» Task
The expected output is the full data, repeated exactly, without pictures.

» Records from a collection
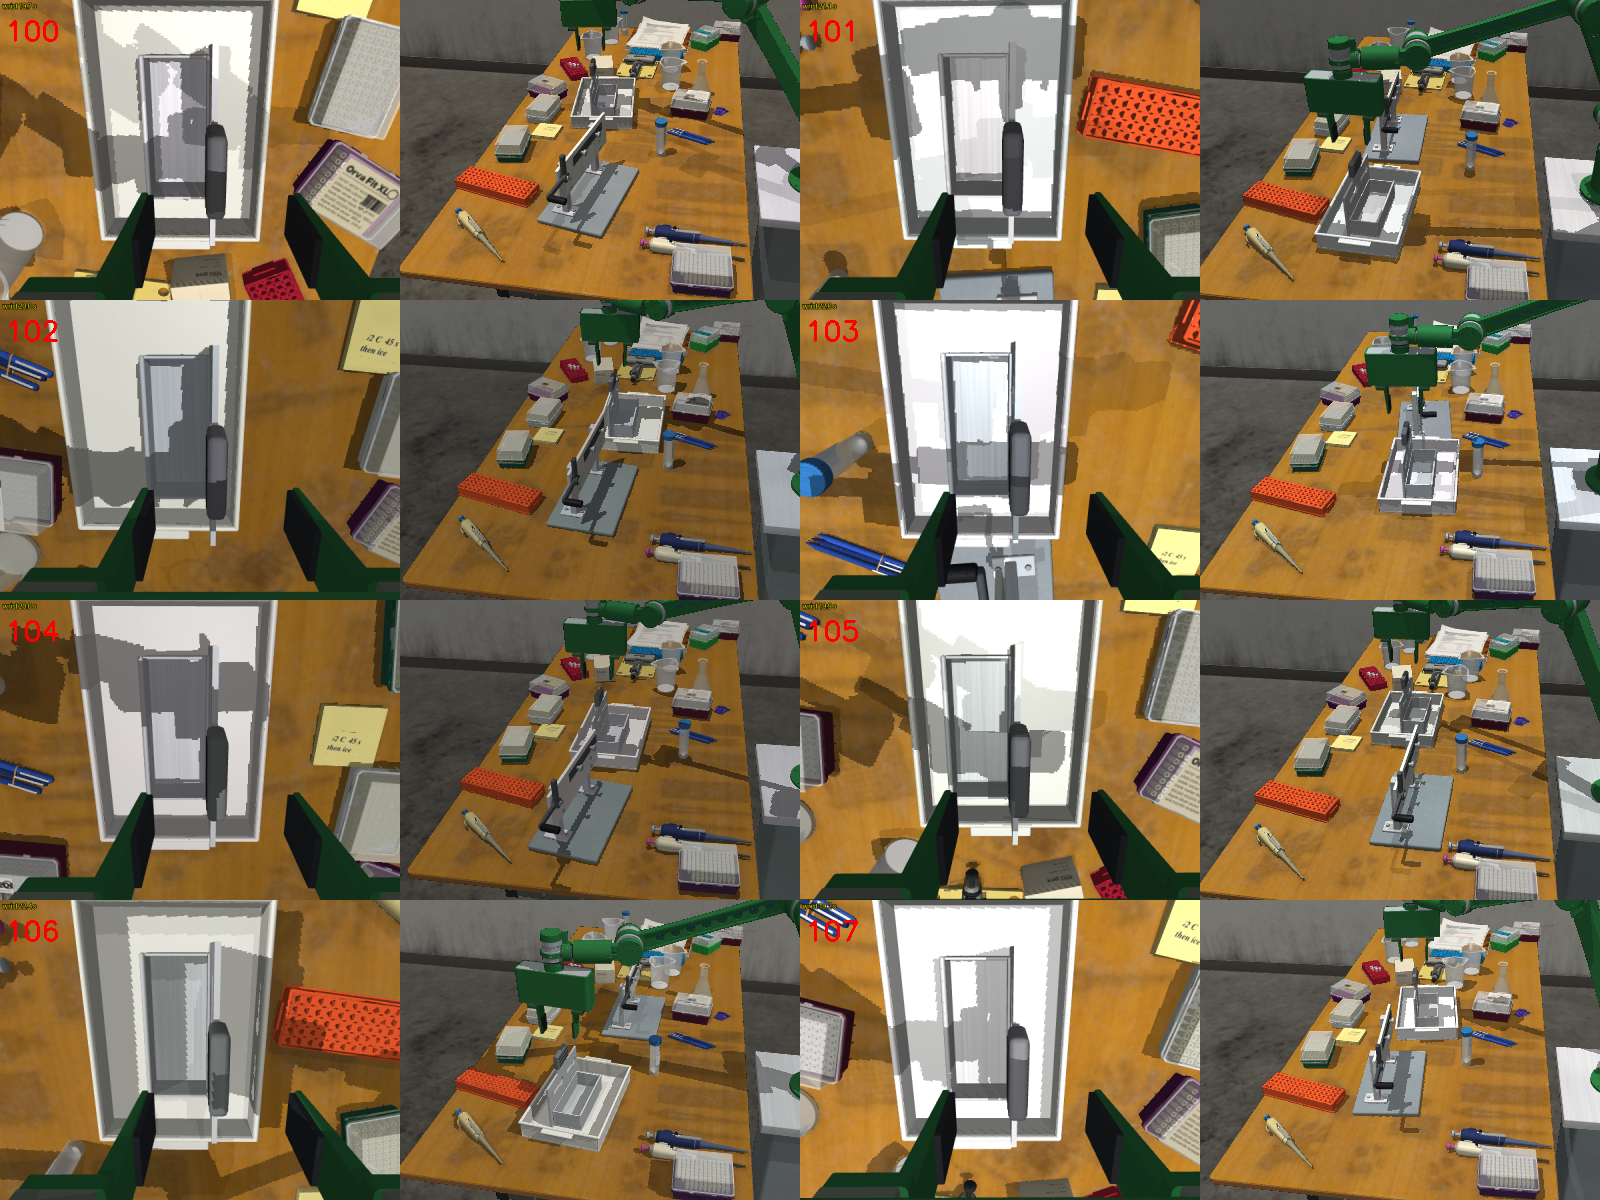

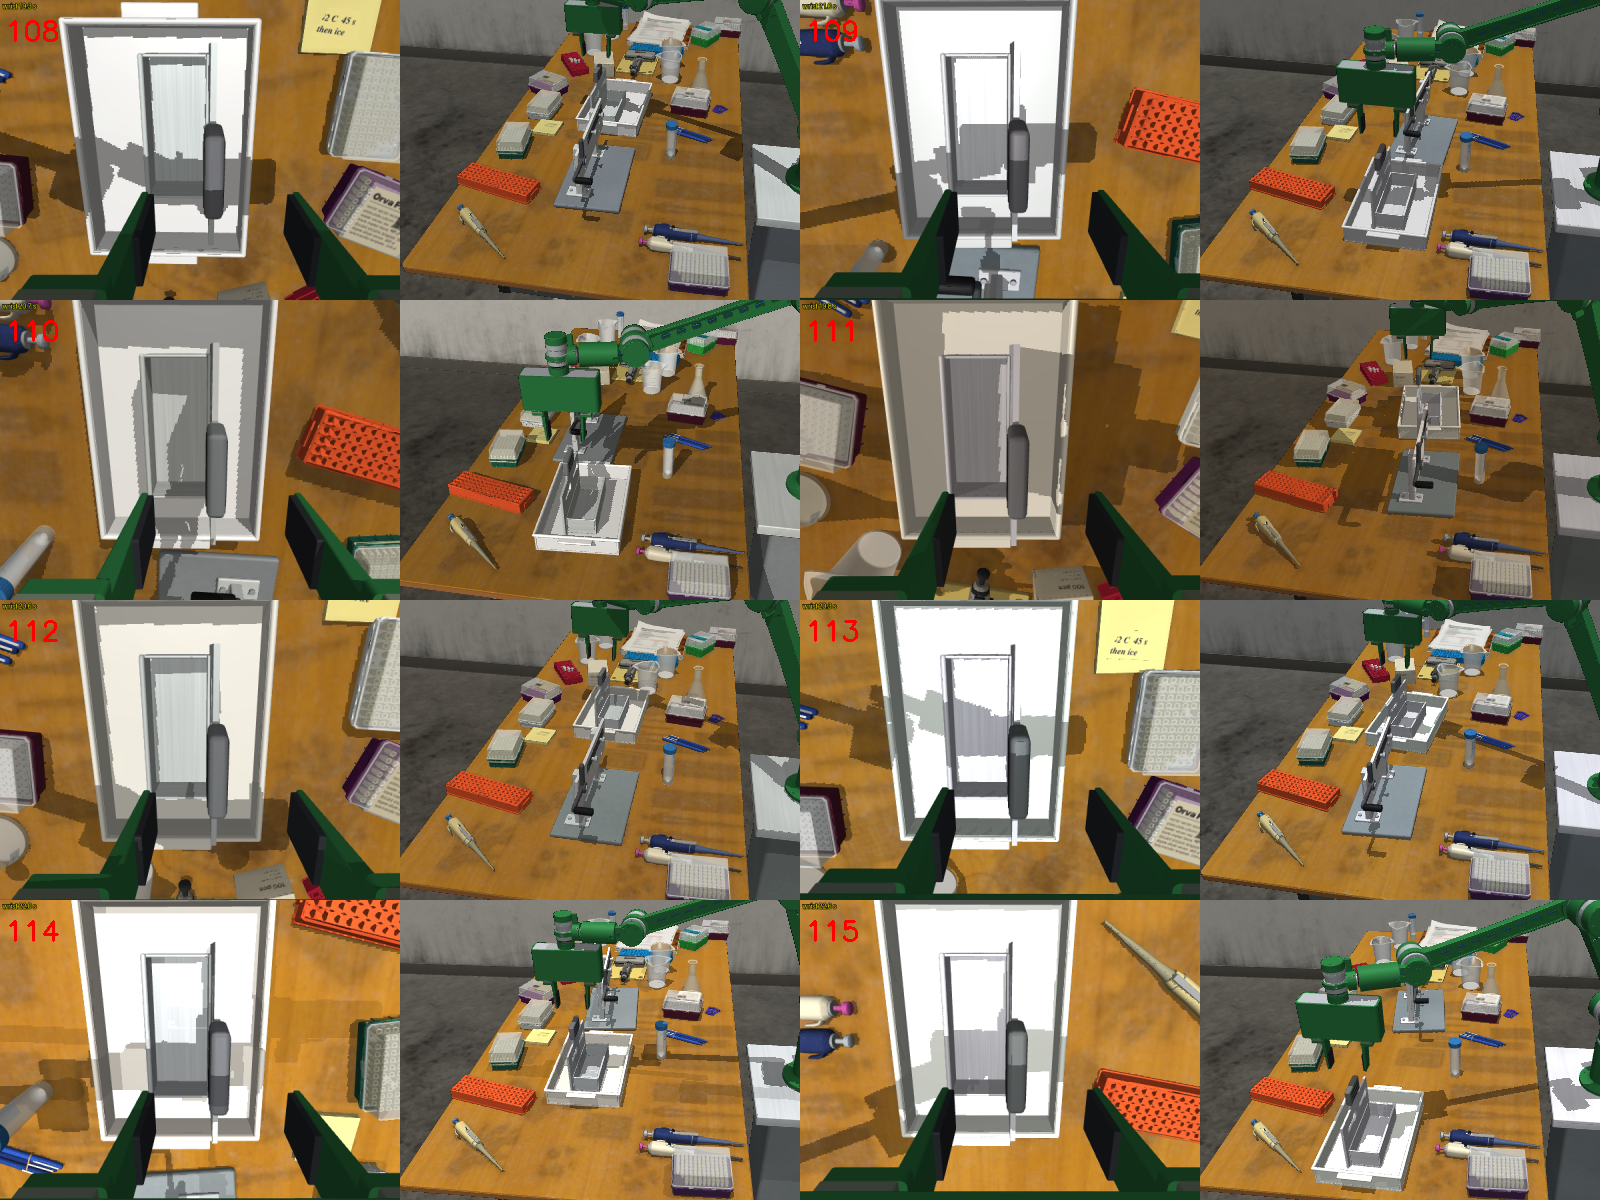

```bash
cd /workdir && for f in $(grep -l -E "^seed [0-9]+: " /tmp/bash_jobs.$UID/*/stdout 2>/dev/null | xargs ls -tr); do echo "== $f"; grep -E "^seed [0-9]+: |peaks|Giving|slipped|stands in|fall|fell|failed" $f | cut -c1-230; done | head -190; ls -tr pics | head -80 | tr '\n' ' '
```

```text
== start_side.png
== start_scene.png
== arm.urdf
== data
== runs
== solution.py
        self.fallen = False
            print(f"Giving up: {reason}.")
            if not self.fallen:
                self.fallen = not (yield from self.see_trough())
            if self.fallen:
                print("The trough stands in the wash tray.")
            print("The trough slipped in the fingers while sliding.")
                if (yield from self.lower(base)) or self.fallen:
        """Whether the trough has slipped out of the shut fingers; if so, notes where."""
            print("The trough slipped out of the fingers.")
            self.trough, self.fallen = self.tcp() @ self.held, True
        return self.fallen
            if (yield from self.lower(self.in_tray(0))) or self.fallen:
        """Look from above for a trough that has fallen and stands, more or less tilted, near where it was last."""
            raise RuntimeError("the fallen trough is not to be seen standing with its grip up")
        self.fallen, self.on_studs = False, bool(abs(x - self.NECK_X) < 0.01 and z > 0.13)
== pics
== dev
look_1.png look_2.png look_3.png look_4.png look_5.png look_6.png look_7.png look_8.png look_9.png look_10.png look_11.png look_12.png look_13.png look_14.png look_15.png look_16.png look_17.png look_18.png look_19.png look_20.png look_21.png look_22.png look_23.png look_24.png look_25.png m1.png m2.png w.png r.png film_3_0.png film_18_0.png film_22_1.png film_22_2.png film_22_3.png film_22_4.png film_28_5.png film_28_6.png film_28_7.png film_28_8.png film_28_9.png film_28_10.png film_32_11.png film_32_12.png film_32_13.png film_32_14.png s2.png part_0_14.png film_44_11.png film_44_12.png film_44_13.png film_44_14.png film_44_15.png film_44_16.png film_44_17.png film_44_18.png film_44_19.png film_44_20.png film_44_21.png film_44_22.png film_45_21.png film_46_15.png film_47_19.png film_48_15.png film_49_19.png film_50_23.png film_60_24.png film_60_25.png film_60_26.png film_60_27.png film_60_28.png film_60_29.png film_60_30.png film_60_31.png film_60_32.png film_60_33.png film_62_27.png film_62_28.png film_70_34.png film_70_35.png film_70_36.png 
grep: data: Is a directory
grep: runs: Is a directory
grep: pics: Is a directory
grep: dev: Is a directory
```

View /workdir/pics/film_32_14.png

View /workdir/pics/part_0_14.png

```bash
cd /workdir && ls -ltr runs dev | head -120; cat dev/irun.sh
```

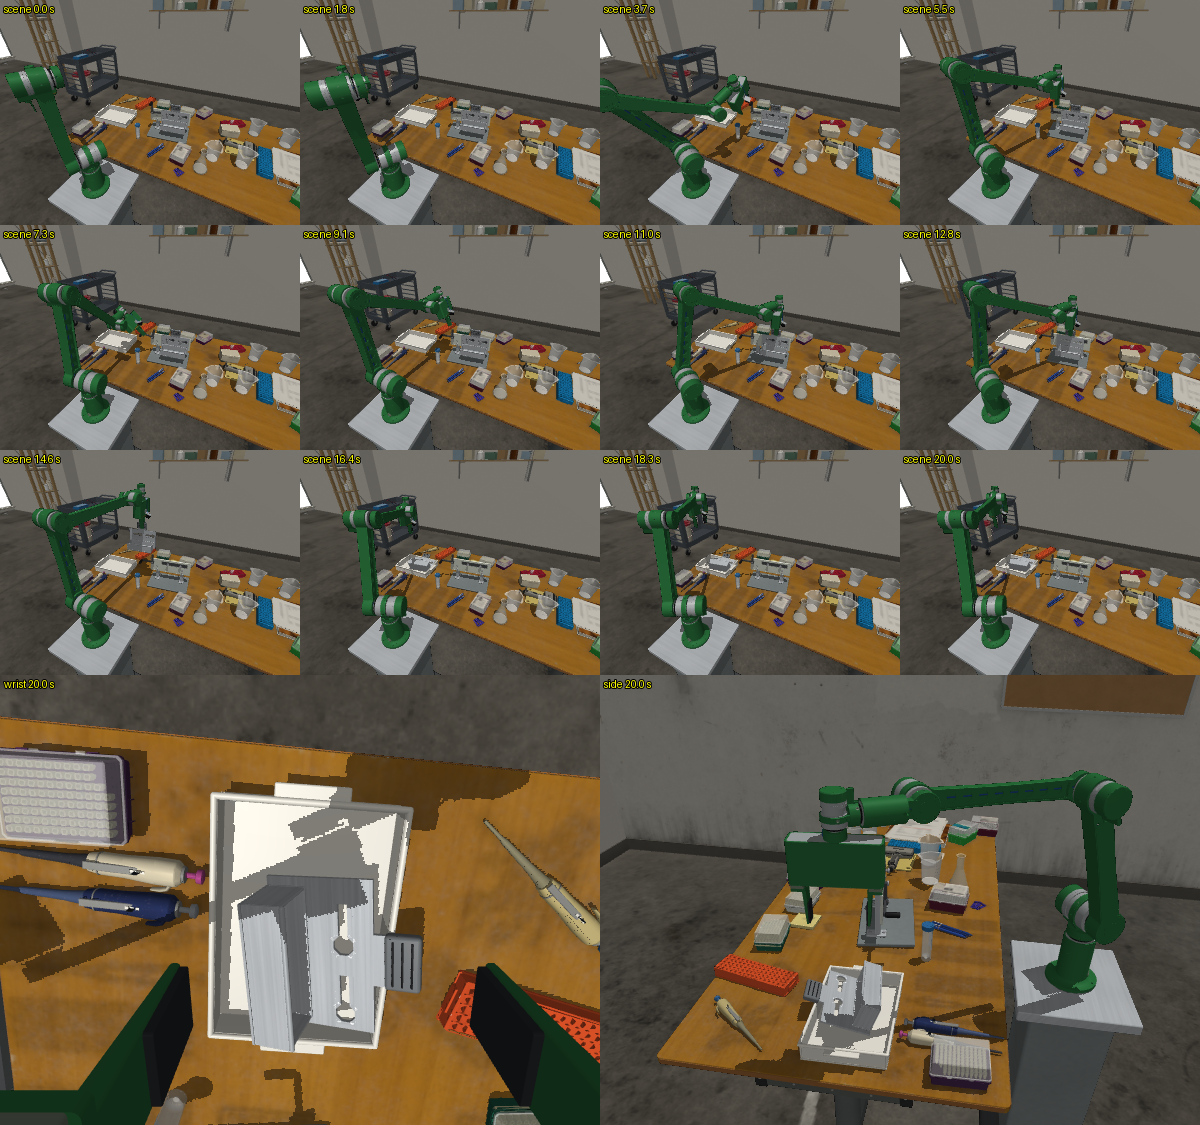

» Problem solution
```bash
cd /workdir && for f in $(grep -l -E "^seed [0-9]+: " /tmp/bash_jobs.$UID/*/stdout 2>/dev/null | xargs ls -tr); do echo "== $f"; grep -E "^seed [0-9]+: |peaks|Giving|slipped|stands in|fall|fell|failed" $f | cut -c1-230; done | head -190; ls -tr pics | head -80 | tr '\n' ' '
```

```text
== start_side.png
== start_scene.png
== arm.urdf
== data
== runs
== solution.py
        self.fallen = False
            print(f"Giving up: {reason}.")
            if not self.fallen:
                self.fallen = not (yield from self.see_trough())
            if self.fallen:
                print("The trough stands in the wash tray.")
            print("The trough slipped in the fingers while sliding.")
                if (yield from self.lower(base)) or self.fallen:
        """Whether the trough has slipped out of the shut fingers; if so, notes where."""
            print("The trough slipped out of the fingers.")
            self.trough, self.fallen = self.tcp() @ self.held, True
        return self.fallen
            if (yield from self.lower(self.in_tray(0))) or self.fallen:
        """Look from above for a trough that has fallen and stands, more or less tilted, near where it was last."""
            raise RuntimeError("the fallen trough is not to be seen standing with its grip up")
        self.fallen, self.on_studs = False, bool(abs(x - self.NECK_X) < 0.01 and z > 0.13)
== pics
== dev
look_1.png look_2.png look_3.png look_4.png look_5.png look_6.png look_7.png look_8.png look_9.png look_10.png look_11.png look_12.png look_13.png look_14.png look_15.png look_16.png look_17.png look_18.png look_19.png look_20.png look_21.png look_22.png look_23.png look_24.png look_25.png m1.png m2.png w.png r.png film_3_0.png film_18_0.png film_22_1.png film_22_2.png film_22_3.png film_22_4.png film_28_5.png film_28_6.png film_28_7.png film_28_8.png film_28_9.png film_28_10.png film_32_11.png film_32_12.png film_32_13.png film_32_14.png s2.png part_0_14.png film_44_11.png film_44_12.png film_44_13.png film_44_14.png film_44_15.png film_44_16.png film_44_17.png film_44_18.png film_44_19.png film_44_20.png film_44_21.png film_44_22.png film_45_21.png film_46_15.png film_47_19.png film_48_15.png film_49_19.png film_50_23.png film_60_24.png film_60_25.png film_60_26.png film_60_27.png film_60_28.png film_60_29.png film_60_30.png film_60_31.png film_60_32.png film_60_33.png film_62_27.png film_62_28.png film_70_34.png film_70_35.png film_70_36.png 
grep: data: Is a directory
grep: runs: Is a directory
grep: pics: Is a directory
grep: dev: Is a directory
```

View /workdir/pics/film_32_14.png

View /workdir/pics/part_0_14.png

```bash
cd /workdir && ls -ltr runs dev | head -120; cat dev/irun.sh
```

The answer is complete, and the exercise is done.